Nonprofit Farm Aid Group Reaches Out to Flood-Stricken Nebraska
A farm aid nonprofit is launching an effort to deliver donated hay to ranchers in flood-stricken Nebraska, resurrecting a program first used nearly two years ago to help cattle producers facing drought conditions in the Upper Midwest.
According to agweb.com, North Dakota-based Farm Rescue is seeking volunteer drivers and donations of hay and money for what it calls “Operation Hay Lift” to help Nebraska ranchers dealing with widespread flooding.
Nebraska farm and ranch losses could reach $1 billion.
While devastating flooding in the Midwest has a ripple effect on the market, total losses in livestock and grain are not yet known, there are key factors to watch.
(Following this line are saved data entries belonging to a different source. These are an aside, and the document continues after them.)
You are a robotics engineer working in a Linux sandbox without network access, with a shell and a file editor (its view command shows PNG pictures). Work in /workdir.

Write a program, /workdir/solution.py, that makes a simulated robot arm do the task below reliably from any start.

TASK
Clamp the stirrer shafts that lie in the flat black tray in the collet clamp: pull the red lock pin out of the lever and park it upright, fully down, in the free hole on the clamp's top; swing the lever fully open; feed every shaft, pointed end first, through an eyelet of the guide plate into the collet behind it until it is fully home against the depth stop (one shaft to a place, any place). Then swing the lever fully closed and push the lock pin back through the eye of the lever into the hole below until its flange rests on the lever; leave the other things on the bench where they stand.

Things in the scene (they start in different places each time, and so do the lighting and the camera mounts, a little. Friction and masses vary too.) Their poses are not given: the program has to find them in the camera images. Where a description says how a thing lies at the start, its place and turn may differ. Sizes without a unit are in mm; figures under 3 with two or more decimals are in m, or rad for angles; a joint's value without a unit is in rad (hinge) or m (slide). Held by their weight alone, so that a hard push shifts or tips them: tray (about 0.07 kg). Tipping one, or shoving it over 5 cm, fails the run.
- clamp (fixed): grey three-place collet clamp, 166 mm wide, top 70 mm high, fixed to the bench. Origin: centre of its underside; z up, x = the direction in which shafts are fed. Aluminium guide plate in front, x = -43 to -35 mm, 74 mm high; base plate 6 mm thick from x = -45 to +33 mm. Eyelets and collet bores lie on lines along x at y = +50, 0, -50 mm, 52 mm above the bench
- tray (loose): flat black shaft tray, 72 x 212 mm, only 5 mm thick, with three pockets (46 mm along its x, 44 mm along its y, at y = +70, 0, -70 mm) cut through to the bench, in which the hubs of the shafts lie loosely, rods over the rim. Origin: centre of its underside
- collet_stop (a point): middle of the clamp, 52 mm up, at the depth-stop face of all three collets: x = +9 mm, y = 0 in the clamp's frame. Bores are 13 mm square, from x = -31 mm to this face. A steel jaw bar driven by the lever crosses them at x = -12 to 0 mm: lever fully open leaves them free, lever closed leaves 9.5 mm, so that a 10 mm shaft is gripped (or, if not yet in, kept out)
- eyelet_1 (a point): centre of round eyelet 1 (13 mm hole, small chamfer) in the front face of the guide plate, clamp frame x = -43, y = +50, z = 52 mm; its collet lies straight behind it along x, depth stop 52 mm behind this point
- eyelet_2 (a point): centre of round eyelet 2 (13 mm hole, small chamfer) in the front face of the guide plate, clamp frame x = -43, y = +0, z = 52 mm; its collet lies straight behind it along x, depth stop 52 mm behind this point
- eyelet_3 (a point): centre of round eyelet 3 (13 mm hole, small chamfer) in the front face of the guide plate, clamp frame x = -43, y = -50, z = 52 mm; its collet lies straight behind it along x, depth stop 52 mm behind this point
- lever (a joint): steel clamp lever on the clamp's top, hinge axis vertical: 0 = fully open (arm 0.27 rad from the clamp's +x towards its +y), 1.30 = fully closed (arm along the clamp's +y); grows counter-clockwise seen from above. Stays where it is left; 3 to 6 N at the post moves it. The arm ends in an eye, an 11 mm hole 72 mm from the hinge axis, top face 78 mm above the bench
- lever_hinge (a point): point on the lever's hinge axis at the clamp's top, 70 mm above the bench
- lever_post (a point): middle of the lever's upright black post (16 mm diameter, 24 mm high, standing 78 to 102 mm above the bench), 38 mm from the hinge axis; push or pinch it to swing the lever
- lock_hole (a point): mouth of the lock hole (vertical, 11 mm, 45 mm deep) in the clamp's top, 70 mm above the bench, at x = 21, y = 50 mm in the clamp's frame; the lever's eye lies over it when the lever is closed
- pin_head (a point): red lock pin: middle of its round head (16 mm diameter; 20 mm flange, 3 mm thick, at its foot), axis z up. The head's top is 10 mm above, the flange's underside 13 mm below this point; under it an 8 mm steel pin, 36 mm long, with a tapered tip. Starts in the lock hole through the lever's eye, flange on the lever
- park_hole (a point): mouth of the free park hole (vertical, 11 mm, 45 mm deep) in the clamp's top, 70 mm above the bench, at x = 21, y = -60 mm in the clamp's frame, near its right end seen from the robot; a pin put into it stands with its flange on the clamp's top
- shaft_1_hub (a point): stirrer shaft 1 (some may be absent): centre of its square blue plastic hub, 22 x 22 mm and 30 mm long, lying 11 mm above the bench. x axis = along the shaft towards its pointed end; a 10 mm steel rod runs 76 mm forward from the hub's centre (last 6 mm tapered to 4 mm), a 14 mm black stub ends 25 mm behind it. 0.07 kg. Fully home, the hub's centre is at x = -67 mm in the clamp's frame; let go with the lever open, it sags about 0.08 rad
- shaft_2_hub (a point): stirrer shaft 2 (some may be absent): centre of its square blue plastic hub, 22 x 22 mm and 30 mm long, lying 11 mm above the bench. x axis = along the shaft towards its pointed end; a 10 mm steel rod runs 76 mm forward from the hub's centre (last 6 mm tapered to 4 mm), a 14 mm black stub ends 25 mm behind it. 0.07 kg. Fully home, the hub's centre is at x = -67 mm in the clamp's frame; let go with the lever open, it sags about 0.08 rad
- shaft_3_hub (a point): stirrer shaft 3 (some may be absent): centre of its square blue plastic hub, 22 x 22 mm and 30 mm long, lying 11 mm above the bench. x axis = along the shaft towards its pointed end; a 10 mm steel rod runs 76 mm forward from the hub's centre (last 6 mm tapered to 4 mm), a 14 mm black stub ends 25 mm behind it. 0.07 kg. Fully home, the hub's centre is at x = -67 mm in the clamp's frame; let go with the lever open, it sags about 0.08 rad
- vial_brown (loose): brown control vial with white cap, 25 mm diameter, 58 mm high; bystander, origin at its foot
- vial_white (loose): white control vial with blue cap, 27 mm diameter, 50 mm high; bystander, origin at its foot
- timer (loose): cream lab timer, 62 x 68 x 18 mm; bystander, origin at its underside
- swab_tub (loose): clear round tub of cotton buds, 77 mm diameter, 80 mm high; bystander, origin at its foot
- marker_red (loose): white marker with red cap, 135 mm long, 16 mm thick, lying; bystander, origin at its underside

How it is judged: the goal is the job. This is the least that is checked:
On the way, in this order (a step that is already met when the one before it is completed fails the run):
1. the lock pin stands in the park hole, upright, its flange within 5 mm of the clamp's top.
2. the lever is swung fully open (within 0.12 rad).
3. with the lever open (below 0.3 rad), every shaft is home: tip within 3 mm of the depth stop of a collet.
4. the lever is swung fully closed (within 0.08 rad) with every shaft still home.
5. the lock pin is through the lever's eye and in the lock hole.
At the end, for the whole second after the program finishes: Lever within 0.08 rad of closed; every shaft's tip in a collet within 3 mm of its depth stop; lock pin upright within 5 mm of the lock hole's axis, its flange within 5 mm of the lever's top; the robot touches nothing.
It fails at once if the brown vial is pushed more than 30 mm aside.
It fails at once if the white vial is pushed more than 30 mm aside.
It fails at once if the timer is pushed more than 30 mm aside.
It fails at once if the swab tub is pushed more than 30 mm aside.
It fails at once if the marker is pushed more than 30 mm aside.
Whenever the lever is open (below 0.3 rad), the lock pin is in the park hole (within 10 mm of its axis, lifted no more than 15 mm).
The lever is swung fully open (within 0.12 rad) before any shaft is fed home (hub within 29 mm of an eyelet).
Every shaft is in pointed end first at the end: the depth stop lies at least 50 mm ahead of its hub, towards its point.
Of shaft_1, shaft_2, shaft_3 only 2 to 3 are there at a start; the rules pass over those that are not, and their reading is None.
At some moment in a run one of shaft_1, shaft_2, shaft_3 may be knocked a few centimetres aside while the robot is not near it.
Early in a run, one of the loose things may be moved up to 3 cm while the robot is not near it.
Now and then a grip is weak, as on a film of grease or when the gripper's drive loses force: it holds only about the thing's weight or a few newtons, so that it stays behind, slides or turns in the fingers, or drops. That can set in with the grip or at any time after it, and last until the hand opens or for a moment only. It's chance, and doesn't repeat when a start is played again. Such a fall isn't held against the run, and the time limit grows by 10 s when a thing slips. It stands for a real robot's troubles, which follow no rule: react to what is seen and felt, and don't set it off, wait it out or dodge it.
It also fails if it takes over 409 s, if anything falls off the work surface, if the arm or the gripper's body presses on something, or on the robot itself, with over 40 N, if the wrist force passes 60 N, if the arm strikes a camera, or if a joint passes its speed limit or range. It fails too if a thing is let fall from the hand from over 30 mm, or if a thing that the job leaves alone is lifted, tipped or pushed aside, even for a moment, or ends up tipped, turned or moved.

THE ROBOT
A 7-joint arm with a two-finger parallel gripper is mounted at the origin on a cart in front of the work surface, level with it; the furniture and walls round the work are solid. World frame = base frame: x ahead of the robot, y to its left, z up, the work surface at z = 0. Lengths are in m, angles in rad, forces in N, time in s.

Citizens LLC’s Angie Setzer tells agweb.com ethanol capacity remains a question while a good percent of production is offline or damaged.
She says worries also remain about what impact the damage will have on shipping especially if flooding continues on the Mississippi River, but the million-dollar question is how much grain storage is lost.
World dairy prices climbed another 1.9 percent in aggregate on the Global Dairy Trade auction in New Zealand, the eighth consecutive twice-monthly trading session that saw prices increase.
Volume on last week's session, however, was light with just 21,713 metric tons trading hands.
The biggest gainer was butter, up 9.3 percent. Whole milk powder jumped 4 percent, and cheddar cheese rose 3.9 percent. Skim milk powder slid back a bit, falling 2.4 percent.